Советские солдаты, моряки-балтийцы, ленинградские ополченцы остановили врага, заставили надолго зарыться в землю. Ленинград продолжал борьбу. Однако посиневшие руки голода все теснее сжимали горло блокадного Ленинграда. Несмотря на усилия Родины, несмотря на стойкость и мужество ленинградцев, ежемесячно в городе умирали от пятидесяти до ста тысяч человек. Об этом знали, конечно, матросы, знал и Колька. Но навязчивый посвист поземки, воскресший в памяти, все эти цифры и фронтовые сводки воплотил внезапно в будничную простоту блокады – простоту, доступную не только разуму, сердцу, скрипящим зубам, но даже грубым, потрескавшимся от ветра и холода пальцам, которые сами сжимались в кулак.

– Понимаешь, – уже запальчиво говорил он Андрею, – каждый день – это тысячи погибших людей! Почему же мы тянем, почему не бросимся в наступление? Разве есть среди нас хоть один, кто не отдал бы жизнь для прорыва блокады?

– Броситься… – вздохнул Иволгин. – Броситься очертя голову в бой, отдать свою жизнь – это не значит еще добиться успеха. Для наступления, друг ты мой, скрипа зубов и запальчивости мало: необходимо превосходство сил. Они, эти силы, уже накапливаются, ждут своего часа. – Он помолчал и затем добавил: – Вот почему работа на Лисьем Носу сейчас одна из важнейших для Ленинграда.

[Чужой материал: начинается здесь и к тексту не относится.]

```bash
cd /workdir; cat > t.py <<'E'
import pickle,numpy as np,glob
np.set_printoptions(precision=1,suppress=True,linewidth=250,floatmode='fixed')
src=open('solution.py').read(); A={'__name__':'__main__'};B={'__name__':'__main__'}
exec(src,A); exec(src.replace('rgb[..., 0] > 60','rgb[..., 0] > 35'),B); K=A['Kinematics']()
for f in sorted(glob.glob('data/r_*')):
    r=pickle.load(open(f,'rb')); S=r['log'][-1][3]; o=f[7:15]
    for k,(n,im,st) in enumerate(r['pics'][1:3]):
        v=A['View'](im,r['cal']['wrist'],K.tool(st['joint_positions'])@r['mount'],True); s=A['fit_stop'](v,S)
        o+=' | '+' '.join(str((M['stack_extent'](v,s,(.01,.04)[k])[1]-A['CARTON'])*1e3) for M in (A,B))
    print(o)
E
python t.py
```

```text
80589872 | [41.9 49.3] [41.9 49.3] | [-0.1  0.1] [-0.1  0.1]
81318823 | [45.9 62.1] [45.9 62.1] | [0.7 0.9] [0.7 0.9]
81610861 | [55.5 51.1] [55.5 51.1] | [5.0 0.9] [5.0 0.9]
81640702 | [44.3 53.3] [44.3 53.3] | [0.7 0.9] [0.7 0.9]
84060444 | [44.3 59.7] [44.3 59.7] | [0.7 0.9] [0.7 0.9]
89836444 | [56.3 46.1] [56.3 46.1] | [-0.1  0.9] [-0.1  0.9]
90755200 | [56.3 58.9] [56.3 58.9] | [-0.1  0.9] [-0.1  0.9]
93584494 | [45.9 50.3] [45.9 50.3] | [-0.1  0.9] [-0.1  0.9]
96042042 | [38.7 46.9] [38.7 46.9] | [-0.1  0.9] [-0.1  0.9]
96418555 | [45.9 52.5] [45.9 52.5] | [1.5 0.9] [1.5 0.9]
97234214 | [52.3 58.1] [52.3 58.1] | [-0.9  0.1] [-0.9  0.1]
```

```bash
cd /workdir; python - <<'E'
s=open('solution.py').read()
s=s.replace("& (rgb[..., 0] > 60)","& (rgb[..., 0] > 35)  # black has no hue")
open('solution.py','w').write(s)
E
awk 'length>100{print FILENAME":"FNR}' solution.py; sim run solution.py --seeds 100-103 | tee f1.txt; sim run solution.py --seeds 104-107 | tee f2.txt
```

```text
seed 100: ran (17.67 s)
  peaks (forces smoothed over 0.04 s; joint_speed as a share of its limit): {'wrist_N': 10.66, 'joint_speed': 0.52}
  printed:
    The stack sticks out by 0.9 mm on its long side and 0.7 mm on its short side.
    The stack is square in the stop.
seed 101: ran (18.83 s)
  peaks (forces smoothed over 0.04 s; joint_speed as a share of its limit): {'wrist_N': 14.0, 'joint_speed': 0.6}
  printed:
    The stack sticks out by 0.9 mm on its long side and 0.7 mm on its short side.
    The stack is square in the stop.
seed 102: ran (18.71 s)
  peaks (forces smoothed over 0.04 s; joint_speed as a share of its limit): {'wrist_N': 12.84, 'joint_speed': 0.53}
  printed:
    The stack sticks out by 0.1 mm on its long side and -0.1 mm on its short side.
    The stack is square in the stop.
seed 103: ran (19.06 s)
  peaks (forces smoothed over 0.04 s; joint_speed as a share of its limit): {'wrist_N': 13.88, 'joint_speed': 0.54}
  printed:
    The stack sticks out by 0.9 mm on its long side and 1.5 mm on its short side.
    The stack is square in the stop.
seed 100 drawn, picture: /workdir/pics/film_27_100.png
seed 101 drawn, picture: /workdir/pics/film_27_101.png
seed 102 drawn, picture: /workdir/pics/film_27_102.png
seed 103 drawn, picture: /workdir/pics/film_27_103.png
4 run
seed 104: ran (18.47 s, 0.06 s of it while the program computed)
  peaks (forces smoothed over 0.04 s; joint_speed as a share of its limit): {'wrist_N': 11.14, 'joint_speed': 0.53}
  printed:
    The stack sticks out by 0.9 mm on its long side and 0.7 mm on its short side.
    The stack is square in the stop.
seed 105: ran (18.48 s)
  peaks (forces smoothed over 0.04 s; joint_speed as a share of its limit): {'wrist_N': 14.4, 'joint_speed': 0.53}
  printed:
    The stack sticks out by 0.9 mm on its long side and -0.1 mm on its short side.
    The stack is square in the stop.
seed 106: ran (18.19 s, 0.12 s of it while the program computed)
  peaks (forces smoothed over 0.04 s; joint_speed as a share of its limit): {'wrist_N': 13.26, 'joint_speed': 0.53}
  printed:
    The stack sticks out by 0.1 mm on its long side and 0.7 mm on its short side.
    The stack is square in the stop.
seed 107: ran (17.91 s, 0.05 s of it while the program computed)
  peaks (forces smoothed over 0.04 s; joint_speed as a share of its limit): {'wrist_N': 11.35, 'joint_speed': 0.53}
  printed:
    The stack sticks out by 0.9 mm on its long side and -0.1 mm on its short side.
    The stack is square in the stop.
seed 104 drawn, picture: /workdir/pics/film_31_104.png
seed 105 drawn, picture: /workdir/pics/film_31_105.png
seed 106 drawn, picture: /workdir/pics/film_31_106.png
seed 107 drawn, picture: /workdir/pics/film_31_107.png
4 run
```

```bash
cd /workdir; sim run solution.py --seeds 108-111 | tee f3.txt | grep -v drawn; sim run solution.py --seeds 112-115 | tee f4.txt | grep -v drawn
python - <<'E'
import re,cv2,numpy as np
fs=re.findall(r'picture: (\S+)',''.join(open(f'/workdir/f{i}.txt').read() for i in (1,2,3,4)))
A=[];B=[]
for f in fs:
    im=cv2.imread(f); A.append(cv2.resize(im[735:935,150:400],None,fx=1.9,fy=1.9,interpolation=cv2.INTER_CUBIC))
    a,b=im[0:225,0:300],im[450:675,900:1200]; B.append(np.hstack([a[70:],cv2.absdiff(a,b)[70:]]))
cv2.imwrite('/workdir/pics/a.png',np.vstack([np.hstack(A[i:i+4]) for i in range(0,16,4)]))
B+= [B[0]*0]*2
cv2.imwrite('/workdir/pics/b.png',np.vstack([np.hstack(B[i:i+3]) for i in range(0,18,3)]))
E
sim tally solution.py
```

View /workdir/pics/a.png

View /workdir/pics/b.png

Конечно, разумом Колька понимал правоту Андрея. Но сердце сопротивлялось: оно не могло, не хотело так сразу отказаться от радостных чувств и мечтаний, связанных с многодневными мыслями о плацдарме. Неужели солдат не имеет права на личный свой счет к врагу?

И в то же время горе блокадного Ленинграда, которое он воскресил для Андрея, горе всего народа, воплощенное в городе, обрели внезапно такую масштабность, что Колька вздрогнул. В какой-то миг оно, это горе, заслонило собой его собственное, вернее, вобрало его в себя, как вбирают моря питающие их реки. Елена была лишь частицей блокадного города, лишь страничкою в нем, и потому уже не она, а сам Ленинград становился Колькиною судьбою. Подвиг, которым он жил, навстречу которому так стремился, требовал равенства не с Еленой, а с городом. Колька вдруг понял, что без подобного равенства не стоит жить. Ведь и любовь Елены жила этим равенством, была сродни ему – только ему! Может, личная месть, несколько уничтоженных гитлеровцев – не достойны такой любви? Может, память о ней – это вихрь батальонов, нестихаемые волны атак, прорыв блокады – стремительный и безостановочный до Берлина?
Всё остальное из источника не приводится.